Le maire de Bécancour reste optimiste

Le maire de Bécancour, Jean-Guy Dubois, a dit préféré rester optimiste à la suite de cette première rencontre de médiation. Il admet cependant que la tournure des événements le rend inquiet.

« Je ne veux pas penser au scénario catastrophe, qui serait la fermeture de l’usine, a dit le maire Dubois. Ce qui me donne espoir, c’est que l’usine est ouverte (au tiers de ses capacités). Ça démontre que si l’entreprise voulait fermer, ce serait déjà fait, selon moi. »

Le conciliateur au dossier, Jean Nolin, avait convoqué les parties pour faire le point sur la situation à l’Aluminerie de Bécancour. La rencontre s’est tenue près d’un mois après que les deux parties aient discuté avec la ministre québécoise du Travail, Dominique Vien.

La direction de l’ABI a décrété le lock-out le 11 janvier dernier, après un rejet massif des offres patronales par les syndiqués. Aucune négociation n’a eu lieu depuis.

Les syndiqués sont sans contrat de travail depuis le 22 novembre. Les parties ne sont pas parvenues à s’entendre sur la question de l’ancienneté et du régime de retraite. » –Amélie Desmarais – (Extrait de radio-canada.ca du 8/03/2018)

En savoir plus sur http://ici.radio-canada.ca/nouvelle/1087952/lock-out-abi-mediation-aluminerie-becancour-changements-importants

Québec : Aluminerie de Bécancour: les négociations sont au point mort


Des travailleurs de l’Aluminerie de Bécancour manifestent à Québec, le 7 février dernier.

« Dix jours après un engagement en ce sens pris devant la ministre du Travail, Dominique Vien, les parties n’ont toujours pas repris les négociations à l’Aluminerie de Bécancour (ABI). Quelque 1030 travailleurs y ont été mis en lockout le 11 janvier dernier.

 Le vendredi 9 février, des représentants du Syndicat des métallos, affilié à la FTQ, et de la direction de l’aluminerie avaient rencontré la ministre du Travail et son cabinet. Le 5 février, c’était le premier ministre Philippe Couillard lui-même qui avait exprimé le souhait que les parties retrouvent le chemin des négociations, vu l’importance économique de cet employeur dans la région du Centre-du-Québec.

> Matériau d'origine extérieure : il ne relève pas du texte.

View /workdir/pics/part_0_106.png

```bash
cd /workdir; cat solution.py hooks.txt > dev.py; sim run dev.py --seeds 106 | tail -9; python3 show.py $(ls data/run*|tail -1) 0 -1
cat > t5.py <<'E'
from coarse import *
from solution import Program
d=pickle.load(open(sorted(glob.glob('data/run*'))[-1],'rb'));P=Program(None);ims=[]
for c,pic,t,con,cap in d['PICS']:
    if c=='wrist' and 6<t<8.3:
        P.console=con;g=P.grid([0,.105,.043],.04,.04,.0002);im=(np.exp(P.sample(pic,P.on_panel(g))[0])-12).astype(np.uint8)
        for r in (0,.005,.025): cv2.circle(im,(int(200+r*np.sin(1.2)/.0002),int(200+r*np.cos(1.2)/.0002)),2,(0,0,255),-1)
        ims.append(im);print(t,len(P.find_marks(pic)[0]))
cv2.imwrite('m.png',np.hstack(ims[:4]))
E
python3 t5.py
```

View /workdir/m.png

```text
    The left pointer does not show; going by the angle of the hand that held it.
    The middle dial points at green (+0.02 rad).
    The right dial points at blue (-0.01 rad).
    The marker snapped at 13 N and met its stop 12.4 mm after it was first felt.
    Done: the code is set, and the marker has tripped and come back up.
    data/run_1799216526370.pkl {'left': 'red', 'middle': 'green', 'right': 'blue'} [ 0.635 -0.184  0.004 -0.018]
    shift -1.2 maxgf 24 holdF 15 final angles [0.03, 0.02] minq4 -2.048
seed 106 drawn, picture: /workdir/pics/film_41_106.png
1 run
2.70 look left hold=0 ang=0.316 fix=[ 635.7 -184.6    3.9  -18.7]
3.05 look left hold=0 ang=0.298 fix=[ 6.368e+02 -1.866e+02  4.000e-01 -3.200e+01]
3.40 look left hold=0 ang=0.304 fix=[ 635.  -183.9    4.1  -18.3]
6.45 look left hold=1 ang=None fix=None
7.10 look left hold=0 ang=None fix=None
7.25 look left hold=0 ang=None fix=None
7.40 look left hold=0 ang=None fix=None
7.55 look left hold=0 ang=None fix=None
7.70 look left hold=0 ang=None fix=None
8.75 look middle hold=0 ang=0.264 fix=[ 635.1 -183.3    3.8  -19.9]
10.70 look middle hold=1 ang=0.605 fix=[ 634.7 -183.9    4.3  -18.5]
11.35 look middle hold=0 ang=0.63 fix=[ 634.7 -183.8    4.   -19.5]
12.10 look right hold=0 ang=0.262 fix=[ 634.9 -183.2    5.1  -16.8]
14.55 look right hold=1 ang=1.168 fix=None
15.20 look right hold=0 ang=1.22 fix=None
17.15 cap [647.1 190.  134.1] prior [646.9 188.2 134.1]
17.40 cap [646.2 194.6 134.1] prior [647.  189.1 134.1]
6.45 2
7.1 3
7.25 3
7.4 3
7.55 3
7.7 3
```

À l’issue de la rencontre, les deux parties s’étaient dites ouvertes à reprendre les pourparlers en présence du conciliateur-médiateur. Or, lundi, soit 10 jours plus tard, le Syndicat des métallos a fait savoir qu’aucune rencontre n’avait encore eu lieu avec l’employeur. Le conciliateur a bien contacté le syndicat, qui serait prêt à reprendre les discussions sur-le-champ, mais il attendrait toujours des nouvelles quant à la disponibilité de la direction d’ABI.

Le lundi suivant la rencontre du vendredi avec la ministre Vien, le conciliateur-médiateur « m’a appelé et m’a dit qu’il n’était pas encore en mesure de fixer une rencontre », a rapporté Clément Masse, président de la section locale 9700 du Syndicat des métallos (FTQ).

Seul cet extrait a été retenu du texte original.